Наиболее глубокие причины провала коммунизма я рассмотрел в двух лекциях, с которыми выступил по приглашению Нобелевского института мира в Осло весной 1993 года[15]. В этих лекциях я осветил тему с философской точки зрения, отвечая на вопрос, мог ли сохраниться режим, который попирал все известные представления об истинной природе человека. На этом можно было настаивать, только отрицая существование человеческой природы и объясняя поведение людей исключительно воздействием внешней среды, в результате чего оно становится предельно подверженным воздействию. Такое понимание, имеющее отчасти корни в философии Просвещения и подкрепленное современной поведенческой психологией, противоречит, однако, тому, что известно о человеке из антропологии и истории. Есть некоторые аспекты поведения человека, присущие ему всюду и во все времена. А именно — вера в сверхъестественное, стремление к собственности, желание выражать свои мысли и жить в семье, то есть все то, что большевики были полны решимости искоренить. Убежденные в том, что не существует такого понятия как природа человека, а есть только внешняя среда, формирующая его поведение, они стремились радикально трансформировать социальную среду, чтобы создать «нового человека». Они потерпели поражение в силу ложности исходной предпосылки. Я закончил лекции предупреждением западным демократиям, которые обнаруживают признаки совершения подобных ошибок, когда сужают права собственности и ограничивают свободу слова в результате общественного давления, то есть полагаясь на так называемую политкорректность.

Проблема собственности

К тому времени, когда я прочитал эти лекции, я уже полностью был поглощен новым проектом — книгой об истории собственности. Интерес к этой теме был для меня не нов. В первый раз я осознал, что имеется связь между политической властью и собственностью, когда жил в Париже в 1956–1957 годах. Меня поразило, что западные историки, как правило, вообще не принимали во внимание роль собственности в развитии европейской цивилизации, потому что воспринимали собственность как нечто само собой разумеющееся. Но для историка, изучающего неевропейский мир, права собственности представляются чем — то исключительным — настолько они для него нехарактерны. Впервые я обратился к этой теме восемнадцать лет спустя, в книге «Россия при старом режиме». В ней я поставил такой вопрос: почему в России, в отличие от остальной Европы, к которой благодаря своему расположению, расе и религии она принадлежит, общество оказалось не в состоянии наложить эффективные ограничения на политическую власть? Мне представлялось, что ответом на этот вопрос был тот факт, что Россия (то есть Московское царство) во время решающей стадии формирования государственности (с XV по XVII век) не имела института частной собственности, так как вся земля, главный источник производимых ценностей, находилась во владении царствующего дома. Теперь я был готов подвергнуть проверке тезис, согласно которому частная собственность совершенно необходима для развития демократических институтов, а также прав человека.

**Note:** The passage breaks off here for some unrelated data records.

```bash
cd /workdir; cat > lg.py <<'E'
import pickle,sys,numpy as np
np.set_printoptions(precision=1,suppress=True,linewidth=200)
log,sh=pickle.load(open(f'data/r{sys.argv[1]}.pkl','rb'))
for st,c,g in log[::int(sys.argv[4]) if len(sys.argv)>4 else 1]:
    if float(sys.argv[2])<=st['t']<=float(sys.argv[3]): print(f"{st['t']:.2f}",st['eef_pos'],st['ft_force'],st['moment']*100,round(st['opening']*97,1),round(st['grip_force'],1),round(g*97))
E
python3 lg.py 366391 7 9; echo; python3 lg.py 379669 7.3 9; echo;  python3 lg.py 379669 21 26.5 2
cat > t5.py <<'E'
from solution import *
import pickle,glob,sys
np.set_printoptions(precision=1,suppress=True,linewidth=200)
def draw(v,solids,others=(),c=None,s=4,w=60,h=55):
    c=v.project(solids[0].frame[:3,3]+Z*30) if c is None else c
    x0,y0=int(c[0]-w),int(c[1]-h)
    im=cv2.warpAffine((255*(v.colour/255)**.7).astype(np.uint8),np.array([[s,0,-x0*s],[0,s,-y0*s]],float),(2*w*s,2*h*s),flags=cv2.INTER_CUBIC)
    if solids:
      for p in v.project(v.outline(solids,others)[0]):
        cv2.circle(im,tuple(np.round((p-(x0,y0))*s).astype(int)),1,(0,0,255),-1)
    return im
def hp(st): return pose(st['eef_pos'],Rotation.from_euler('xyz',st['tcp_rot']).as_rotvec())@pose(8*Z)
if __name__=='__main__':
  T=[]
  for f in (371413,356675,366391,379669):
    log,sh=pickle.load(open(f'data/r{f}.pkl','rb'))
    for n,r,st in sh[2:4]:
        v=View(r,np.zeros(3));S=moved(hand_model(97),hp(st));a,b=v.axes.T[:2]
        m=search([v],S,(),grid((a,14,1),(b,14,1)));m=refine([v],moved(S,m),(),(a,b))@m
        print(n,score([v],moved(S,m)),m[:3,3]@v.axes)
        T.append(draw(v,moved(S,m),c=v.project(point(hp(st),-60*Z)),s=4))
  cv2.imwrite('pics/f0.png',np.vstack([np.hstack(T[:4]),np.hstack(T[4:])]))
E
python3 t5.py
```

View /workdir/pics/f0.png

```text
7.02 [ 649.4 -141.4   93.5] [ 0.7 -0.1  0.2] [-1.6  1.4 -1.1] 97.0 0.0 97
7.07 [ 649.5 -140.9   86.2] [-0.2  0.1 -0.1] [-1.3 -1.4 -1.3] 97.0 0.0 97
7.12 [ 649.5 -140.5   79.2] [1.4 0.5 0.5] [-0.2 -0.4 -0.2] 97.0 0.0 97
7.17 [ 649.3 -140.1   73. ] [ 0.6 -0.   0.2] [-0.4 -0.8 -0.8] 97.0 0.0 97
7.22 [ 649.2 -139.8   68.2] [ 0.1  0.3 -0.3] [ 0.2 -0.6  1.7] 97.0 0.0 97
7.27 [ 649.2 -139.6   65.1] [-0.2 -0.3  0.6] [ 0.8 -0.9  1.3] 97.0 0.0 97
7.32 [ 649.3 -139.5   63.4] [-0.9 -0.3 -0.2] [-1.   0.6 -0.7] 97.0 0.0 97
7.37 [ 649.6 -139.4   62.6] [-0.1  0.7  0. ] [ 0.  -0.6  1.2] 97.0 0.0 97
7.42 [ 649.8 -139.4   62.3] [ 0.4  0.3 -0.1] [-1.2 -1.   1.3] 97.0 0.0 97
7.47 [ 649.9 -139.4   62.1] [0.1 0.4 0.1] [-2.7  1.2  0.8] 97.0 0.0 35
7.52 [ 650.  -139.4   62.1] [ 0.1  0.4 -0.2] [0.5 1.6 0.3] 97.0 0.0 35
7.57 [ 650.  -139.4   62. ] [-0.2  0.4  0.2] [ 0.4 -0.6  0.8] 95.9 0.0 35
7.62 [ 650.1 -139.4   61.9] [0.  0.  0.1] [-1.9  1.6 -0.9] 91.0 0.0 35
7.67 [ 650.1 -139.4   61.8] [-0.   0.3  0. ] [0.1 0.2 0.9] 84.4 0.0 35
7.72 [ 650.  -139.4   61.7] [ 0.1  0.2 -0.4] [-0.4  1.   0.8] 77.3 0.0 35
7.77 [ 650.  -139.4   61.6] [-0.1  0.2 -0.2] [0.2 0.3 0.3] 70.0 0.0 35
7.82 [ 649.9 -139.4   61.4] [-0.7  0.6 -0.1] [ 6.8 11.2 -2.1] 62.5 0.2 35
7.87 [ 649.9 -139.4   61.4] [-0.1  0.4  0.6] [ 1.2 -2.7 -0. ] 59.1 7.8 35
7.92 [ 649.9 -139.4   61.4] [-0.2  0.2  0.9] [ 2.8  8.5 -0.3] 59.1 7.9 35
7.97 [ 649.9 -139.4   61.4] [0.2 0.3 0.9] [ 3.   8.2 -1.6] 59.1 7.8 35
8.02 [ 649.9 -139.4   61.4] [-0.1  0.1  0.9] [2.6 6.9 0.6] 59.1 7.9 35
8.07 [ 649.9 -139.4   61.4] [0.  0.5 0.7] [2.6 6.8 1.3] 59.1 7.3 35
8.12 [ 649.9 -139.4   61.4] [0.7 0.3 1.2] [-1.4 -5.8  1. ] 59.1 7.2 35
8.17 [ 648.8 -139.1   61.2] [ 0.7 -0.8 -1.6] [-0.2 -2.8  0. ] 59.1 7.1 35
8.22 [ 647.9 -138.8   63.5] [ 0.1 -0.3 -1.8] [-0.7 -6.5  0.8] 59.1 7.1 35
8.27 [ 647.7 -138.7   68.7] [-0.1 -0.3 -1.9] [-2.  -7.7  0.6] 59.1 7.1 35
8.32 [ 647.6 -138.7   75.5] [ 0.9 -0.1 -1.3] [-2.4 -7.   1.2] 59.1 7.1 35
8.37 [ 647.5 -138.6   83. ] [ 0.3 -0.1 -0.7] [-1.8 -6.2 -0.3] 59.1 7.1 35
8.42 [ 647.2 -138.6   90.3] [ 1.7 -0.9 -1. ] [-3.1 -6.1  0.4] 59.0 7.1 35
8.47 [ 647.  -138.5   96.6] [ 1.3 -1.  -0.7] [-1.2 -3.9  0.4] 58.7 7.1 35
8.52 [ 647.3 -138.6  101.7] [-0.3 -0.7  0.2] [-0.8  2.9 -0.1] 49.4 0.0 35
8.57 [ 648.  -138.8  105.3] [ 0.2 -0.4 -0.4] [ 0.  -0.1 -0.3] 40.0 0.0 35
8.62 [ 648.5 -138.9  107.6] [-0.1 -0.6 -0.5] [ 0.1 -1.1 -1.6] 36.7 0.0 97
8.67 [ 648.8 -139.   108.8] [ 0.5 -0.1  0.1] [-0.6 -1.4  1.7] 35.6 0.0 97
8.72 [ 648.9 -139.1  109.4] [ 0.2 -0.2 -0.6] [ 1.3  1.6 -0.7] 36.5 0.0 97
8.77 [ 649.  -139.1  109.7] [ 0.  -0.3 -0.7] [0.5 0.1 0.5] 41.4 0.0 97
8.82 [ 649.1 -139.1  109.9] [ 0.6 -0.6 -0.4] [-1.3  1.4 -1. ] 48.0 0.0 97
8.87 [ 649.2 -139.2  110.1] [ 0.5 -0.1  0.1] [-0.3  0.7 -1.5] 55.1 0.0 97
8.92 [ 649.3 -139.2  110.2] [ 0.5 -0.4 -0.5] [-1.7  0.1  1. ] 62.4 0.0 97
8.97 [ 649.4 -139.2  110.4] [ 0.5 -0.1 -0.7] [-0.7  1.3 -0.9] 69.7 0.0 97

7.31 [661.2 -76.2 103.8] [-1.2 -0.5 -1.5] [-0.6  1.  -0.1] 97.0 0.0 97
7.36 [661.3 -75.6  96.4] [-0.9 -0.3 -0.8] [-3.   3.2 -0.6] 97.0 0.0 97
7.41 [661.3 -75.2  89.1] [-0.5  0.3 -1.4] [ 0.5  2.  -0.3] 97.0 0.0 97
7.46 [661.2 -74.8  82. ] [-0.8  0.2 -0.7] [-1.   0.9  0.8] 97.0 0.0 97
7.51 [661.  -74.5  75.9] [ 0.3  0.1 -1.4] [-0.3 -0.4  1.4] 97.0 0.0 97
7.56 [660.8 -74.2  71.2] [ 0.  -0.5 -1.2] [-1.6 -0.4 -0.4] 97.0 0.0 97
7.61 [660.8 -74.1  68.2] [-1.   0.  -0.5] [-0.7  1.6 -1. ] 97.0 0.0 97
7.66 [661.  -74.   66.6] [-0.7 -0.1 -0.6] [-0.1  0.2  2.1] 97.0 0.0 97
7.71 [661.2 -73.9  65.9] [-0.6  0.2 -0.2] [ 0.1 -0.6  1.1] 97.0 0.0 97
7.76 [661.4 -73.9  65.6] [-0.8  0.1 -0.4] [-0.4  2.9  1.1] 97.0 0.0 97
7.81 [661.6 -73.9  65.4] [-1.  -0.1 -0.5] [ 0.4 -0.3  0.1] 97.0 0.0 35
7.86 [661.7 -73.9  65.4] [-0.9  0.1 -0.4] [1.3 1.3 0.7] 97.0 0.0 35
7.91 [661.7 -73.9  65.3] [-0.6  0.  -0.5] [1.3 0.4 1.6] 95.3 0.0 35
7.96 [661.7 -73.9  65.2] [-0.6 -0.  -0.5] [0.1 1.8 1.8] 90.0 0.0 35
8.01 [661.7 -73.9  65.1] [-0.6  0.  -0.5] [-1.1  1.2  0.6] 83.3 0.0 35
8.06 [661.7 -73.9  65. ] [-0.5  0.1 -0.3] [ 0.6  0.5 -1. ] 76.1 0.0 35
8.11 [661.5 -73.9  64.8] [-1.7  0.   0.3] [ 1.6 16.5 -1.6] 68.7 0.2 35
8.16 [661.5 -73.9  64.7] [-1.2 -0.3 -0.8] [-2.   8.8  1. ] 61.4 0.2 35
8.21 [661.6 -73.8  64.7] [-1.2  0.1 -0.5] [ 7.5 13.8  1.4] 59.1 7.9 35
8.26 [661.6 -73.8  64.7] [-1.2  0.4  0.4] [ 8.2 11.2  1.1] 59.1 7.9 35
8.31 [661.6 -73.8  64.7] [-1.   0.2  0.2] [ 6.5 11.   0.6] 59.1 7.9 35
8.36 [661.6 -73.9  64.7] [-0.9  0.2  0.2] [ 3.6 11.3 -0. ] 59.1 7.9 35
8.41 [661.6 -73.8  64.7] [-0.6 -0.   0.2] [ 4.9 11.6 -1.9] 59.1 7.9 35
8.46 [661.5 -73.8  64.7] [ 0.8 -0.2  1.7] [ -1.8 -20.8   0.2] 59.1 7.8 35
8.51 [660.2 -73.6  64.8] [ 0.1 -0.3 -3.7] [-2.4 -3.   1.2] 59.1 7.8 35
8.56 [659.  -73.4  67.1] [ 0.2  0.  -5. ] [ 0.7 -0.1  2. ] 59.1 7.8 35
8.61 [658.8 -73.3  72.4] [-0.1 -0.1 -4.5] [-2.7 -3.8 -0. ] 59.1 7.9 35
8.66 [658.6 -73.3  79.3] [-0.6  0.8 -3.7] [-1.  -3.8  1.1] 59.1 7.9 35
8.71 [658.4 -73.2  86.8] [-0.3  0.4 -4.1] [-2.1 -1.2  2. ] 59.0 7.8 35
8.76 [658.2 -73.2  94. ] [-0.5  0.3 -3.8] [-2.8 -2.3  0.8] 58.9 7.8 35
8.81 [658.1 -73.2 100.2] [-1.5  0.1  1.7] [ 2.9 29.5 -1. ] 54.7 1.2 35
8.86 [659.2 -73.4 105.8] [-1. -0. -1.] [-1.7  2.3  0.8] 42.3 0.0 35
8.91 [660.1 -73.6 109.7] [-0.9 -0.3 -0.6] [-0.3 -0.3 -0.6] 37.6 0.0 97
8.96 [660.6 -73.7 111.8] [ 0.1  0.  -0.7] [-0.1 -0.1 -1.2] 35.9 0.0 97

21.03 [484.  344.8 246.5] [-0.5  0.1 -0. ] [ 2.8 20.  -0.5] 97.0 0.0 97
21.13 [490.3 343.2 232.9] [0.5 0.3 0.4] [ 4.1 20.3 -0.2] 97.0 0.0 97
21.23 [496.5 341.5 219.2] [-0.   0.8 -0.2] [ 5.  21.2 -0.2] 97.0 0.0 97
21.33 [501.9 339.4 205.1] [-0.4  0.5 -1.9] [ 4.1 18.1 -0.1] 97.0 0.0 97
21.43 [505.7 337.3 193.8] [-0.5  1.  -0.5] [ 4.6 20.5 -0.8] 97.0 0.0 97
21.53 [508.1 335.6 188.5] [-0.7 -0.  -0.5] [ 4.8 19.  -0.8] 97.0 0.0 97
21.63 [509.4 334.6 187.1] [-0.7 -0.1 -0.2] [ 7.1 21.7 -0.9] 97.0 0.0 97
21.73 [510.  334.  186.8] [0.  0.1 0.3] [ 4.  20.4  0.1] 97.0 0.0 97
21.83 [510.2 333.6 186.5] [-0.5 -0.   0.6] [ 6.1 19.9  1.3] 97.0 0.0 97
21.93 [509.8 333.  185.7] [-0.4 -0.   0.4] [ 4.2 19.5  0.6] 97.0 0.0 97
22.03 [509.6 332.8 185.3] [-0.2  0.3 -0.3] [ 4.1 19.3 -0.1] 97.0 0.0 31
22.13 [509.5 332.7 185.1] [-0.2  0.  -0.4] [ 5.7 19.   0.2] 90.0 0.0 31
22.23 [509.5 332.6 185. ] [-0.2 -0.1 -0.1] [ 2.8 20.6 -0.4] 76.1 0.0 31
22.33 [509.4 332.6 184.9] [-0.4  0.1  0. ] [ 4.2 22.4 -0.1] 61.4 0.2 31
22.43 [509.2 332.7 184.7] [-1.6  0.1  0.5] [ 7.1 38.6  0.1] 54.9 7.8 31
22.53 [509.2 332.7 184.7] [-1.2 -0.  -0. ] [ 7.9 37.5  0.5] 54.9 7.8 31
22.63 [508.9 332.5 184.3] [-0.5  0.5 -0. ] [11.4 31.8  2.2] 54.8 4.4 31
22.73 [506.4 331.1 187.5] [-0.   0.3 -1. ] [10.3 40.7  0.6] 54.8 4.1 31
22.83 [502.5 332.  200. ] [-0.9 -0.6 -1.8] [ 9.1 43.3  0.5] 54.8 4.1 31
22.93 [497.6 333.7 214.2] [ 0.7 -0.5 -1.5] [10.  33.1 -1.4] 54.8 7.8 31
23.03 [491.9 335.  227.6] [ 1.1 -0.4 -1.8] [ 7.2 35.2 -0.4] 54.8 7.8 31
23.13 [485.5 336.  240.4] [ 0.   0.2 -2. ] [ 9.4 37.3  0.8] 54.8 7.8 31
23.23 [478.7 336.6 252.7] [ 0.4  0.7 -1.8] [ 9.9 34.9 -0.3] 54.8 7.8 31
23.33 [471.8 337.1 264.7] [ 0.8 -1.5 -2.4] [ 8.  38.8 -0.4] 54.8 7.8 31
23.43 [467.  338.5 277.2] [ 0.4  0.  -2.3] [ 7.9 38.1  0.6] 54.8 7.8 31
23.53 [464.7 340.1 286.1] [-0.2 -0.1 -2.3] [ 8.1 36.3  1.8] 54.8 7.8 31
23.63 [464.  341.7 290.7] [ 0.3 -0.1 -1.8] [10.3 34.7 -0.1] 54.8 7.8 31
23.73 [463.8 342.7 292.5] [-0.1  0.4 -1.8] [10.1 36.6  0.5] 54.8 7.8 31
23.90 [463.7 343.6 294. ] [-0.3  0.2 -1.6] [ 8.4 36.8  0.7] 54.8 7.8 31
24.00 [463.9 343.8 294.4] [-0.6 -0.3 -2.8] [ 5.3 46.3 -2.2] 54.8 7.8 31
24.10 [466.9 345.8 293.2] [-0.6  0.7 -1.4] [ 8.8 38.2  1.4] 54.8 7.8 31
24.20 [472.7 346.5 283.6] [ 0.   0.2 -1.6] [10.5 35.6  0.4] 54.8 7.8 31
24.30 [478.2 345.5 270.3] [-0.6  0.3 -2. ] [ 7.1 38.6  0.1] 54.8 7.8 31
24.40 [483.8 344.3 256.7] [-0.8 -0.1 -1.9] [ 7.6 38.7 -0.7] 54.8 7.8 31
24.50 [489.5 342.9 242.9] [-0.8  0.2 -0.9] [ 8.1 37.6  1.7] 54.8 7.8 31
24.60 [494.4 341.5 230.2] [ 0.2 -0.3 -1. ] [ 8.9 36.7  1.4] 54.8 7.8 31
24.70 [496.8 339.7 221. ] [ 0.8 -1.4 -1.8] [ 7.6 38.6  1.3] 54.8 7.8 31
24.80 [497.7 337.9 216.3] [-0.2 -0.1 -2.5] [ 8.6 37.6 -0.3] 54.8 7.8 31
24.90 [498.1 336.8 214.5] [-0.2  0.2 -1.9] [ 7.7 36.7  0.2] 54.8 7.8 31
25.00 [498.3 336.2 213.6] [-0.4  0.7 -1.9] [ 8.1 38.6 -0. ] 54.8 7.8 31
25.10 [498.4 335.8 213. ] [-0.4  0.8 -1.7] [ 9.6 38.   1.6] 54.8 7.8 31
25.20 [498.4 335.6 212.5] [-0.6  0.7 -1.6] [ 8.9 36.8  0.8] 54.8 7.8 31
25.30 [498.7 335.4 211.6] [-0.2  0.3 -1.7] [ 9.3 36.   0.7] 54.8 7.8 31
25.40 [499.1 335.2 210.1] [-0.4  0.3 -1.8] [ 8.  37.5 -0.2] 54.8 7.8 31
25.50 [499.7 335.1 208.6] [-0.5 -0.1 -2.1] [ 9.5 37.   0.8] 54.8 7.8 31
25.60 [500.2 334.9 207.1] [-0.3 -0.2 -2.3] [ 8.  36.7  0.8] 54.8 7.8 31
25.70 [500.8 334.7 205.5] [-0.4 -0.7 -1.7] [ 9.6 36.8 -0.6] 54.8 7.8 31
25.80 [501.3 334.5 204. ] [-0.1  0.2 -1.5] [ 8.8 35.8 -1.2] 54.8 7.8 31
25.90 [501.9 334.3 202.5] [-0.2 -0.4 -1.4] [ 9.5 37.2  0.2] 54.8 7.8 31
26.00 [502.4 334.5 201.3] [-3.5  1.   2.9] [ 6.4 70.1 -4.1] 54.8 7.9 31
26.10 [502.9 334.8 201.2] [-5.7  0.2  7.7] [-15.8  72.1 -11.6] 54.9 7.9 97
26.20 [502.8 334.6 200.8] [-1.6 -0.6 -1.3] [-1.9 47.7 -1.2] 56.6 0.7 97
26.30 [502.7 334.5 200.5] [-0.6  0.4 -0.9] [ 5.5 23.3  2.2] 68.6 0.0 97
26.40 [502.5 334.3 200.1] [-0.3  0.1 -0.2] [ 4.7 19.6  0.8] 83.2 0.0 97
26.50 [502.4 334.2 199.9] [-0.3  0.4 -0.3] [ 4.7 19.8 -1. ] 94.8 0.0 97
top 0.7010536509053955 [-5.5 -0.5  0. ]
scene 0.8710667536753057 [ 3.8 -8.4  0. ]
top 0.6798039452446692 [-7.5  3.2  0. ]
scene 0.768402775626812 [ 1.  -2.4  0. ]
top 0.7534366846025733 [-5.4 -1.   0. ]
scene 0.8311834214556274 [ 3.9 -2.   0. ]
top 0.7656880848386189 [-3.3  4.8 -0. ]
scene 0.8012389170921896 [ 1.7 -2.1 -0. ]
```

Подготовив за четыре с половиной месяца сокращенную версию моего двухтомного труда по революции под названием «Краткая история русской революции» (эта книга вышла в 1995 году и была переведена на полдюжины иностранных языков), я занялся вплотную исторической ролью собственности. Эта тема оказалась недостаточно изученной. Большая часть существовавшей литературы, а ее было немного, посвящалась роли прав собственности в экономическом прогрессе. Я испытывал волнение, оставляя знакомую «территорию» русской истории и рассматривая такие экзотические предметы, как христианское отношение к собственности, природу утопий, стремление к обладанию собственностью первобытных людей, а также детей и животных.